Pharos Energy plc, an oil and gas exploration and production company, issues the following operations update to summarise recent operational activities and to provide trading guidance in respect of the financial year to 31 December 2020. This is in advance of the Company’s Preliminary results. The information contained herein has not been audited and may be subject to further review and amendment.
- Group working interest 2020 production 11,373 boepd net, in line with production guidance:
- Egypt production 5,270 bopd
- Vietnam production 6,103 boepd net
- Egypt 2P reserves expected to be upgraded by approx.40%
- TGT drilling programme start date brought forward from Q4 to Q3 2021
- Two year field licence extensions for TGT and CNV formally granted by the Ministry of Industry and Trade in Vietnam
- Cash balances as at 31 December 2020 were approx. $24m; net debt $33m
- Group revenue for 2020 was c.$140m, including the benefit of our hedges of $23m
- Vietnam revenues for the year were c. $87m
- The average realised oil price per barrel from Vietnam was just under $45/bbl, representing a premium to Brent of just over $3/bbl
- Egyptian revenues for the year were circa $30m
- The average realised oil price per barrel from Egypt achieved was approx. $37/bbl, representing a discount to Brent of circa $4/bbl
- Cash cost savings on total group expenditure for the year of c.23% against the budget. Group reduction of G&A costs 35%
Egypt resources upgrade
McDaniel & Associates (a third-party reserves auditing company) is certifying 2020 year-end reserves which include improved waterflood performance based on recent field data, and a new drilling and workover plan for 2021 onwards based on an enhanced field development plan created by the company and ERCe. An upgrade of approx.40% in the proven and probable (2P) reserves is expected in the El Fayum concession.
The Company has engaged Jefferies to conduct a formal farm-out process for the Company’s assets in Egypt.
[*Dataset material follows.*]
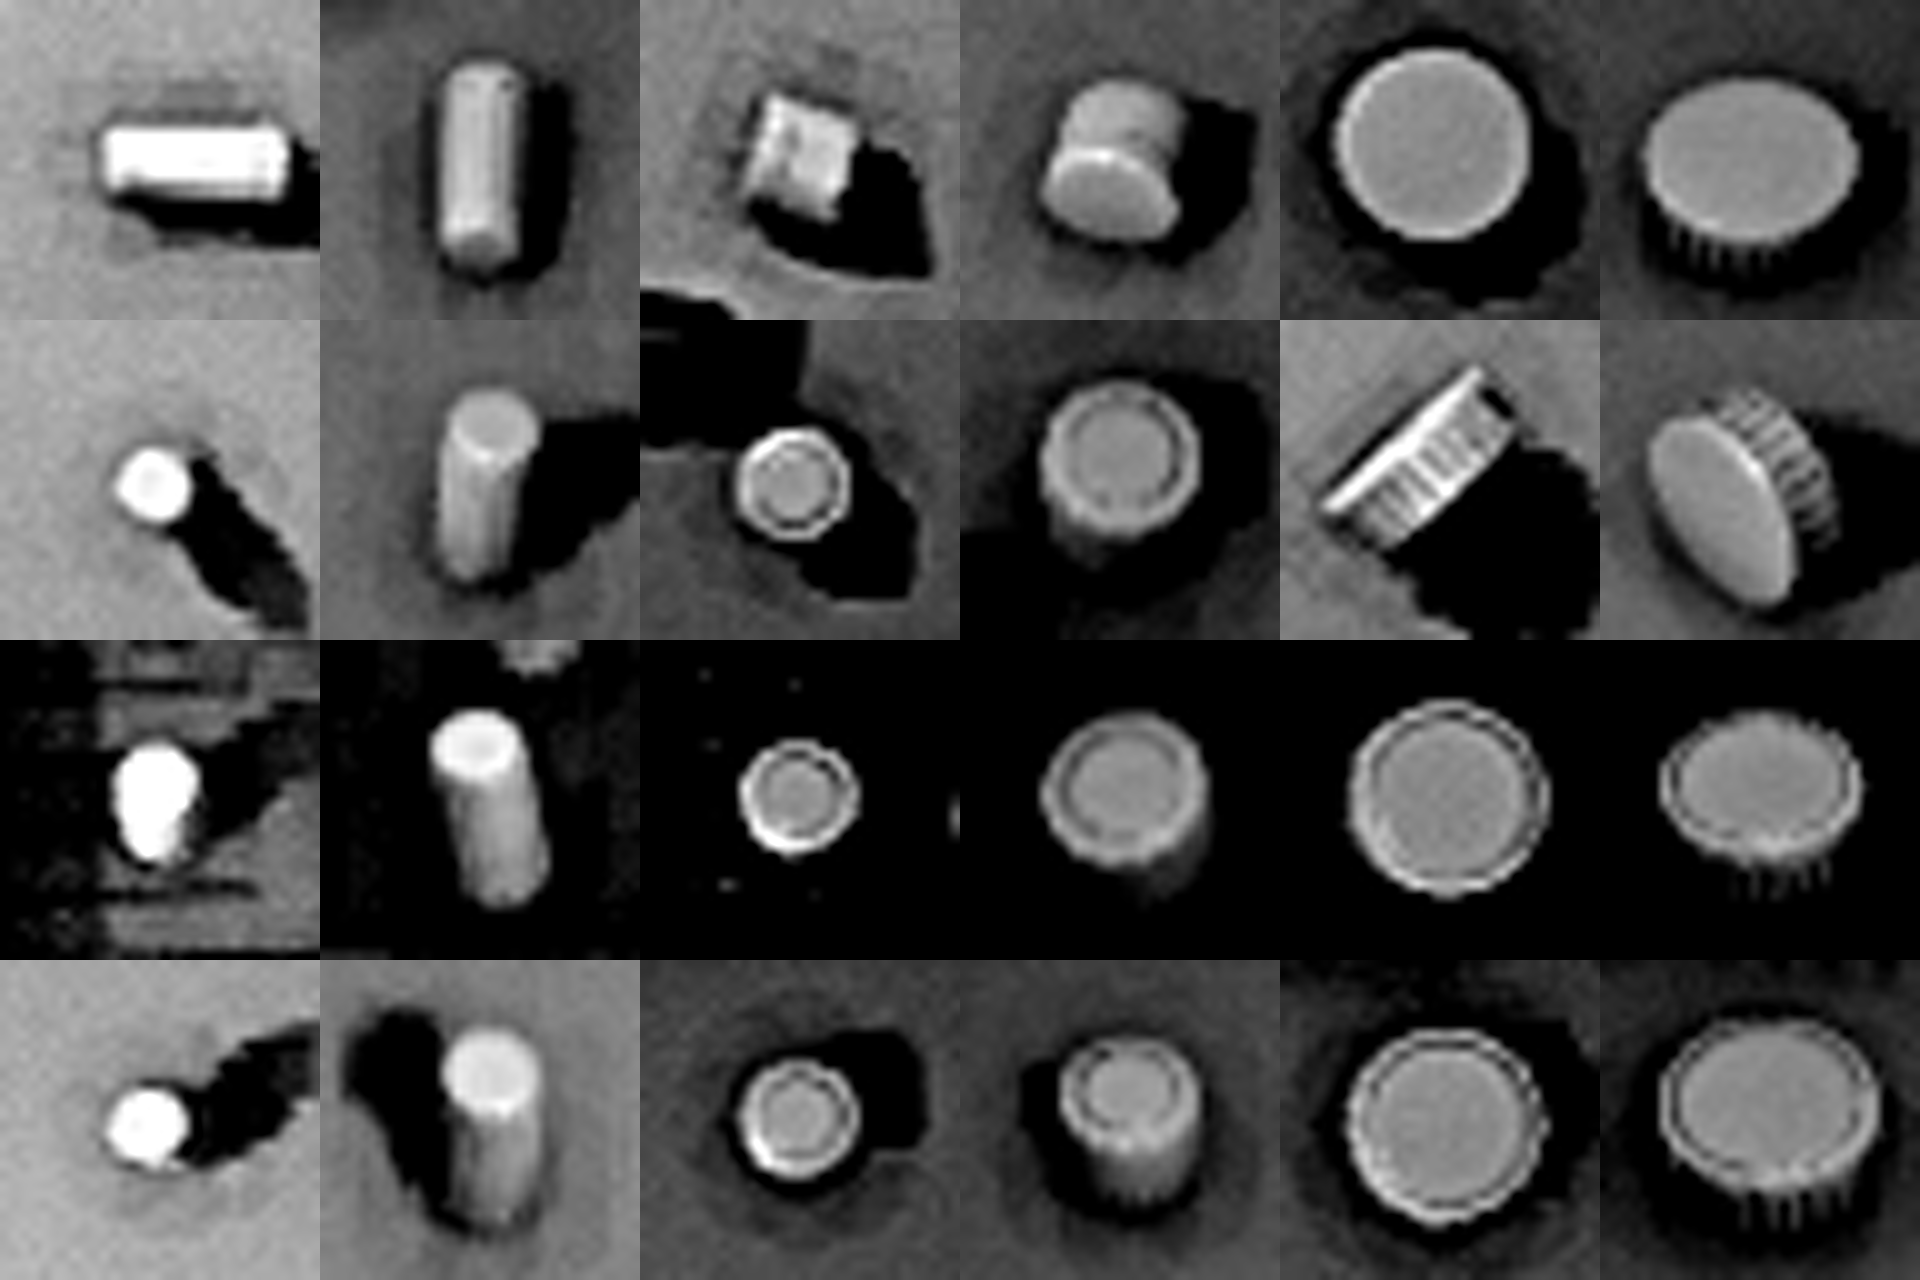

Discussions are ongoing with potential industry partners for our Egyptian operations and the Company is encouraged by the level of interest.
El Fayum Production
Production for 2020 from the El Fayum Concession averaged 5,270 bopd. This is in line with the Egypt 2020 production guidance given on 12 May 2020 of 5,000-6,000 bopd.
El Fayum Development and Operations
Prior to the COVID-19 pandemic and the oil price shock, three drilling rigs and three workover rigs were operating through Q1 2020. Seven wells (five producers and two injectors) were drilled through to April 2020 in El Fayum.
Due to the uncertain macro-economic environment resulting from the global impact of COVID-19 and the oil price shock, the discretionary drilling programme in Egypt was scaled back to preserve capital with termination notices issued on five of the six rigs retaining just one workover rig, on a call out contract, for ongoing maintenance. Production operations in the field since, have been centred on well maintenance interventions and water-flood implementation. During the hiatus in drilling operations, Pharos has:
- Benefited from improved commercial terms with EGPC regarding the Western Desert discount and negotiated a reduction on the El Fayum discount. The Western Desert discount reduced in stages, from a high of $2.90/bbl in April to $0.60/bbl by October. In addition, we have agreed reductions with EGPC, effective 1 August 2020, on both the price discount applied specifically to the El Fayum crude ($1/bbl reduction) and on the crude handling fees paid at the refinery ($0.80/bbl reduction). Both of these reductions are in place for an initial period of six months while the Company continues its joint review with EGPC on the specification of the crude oil, on which the discount and fees are applied.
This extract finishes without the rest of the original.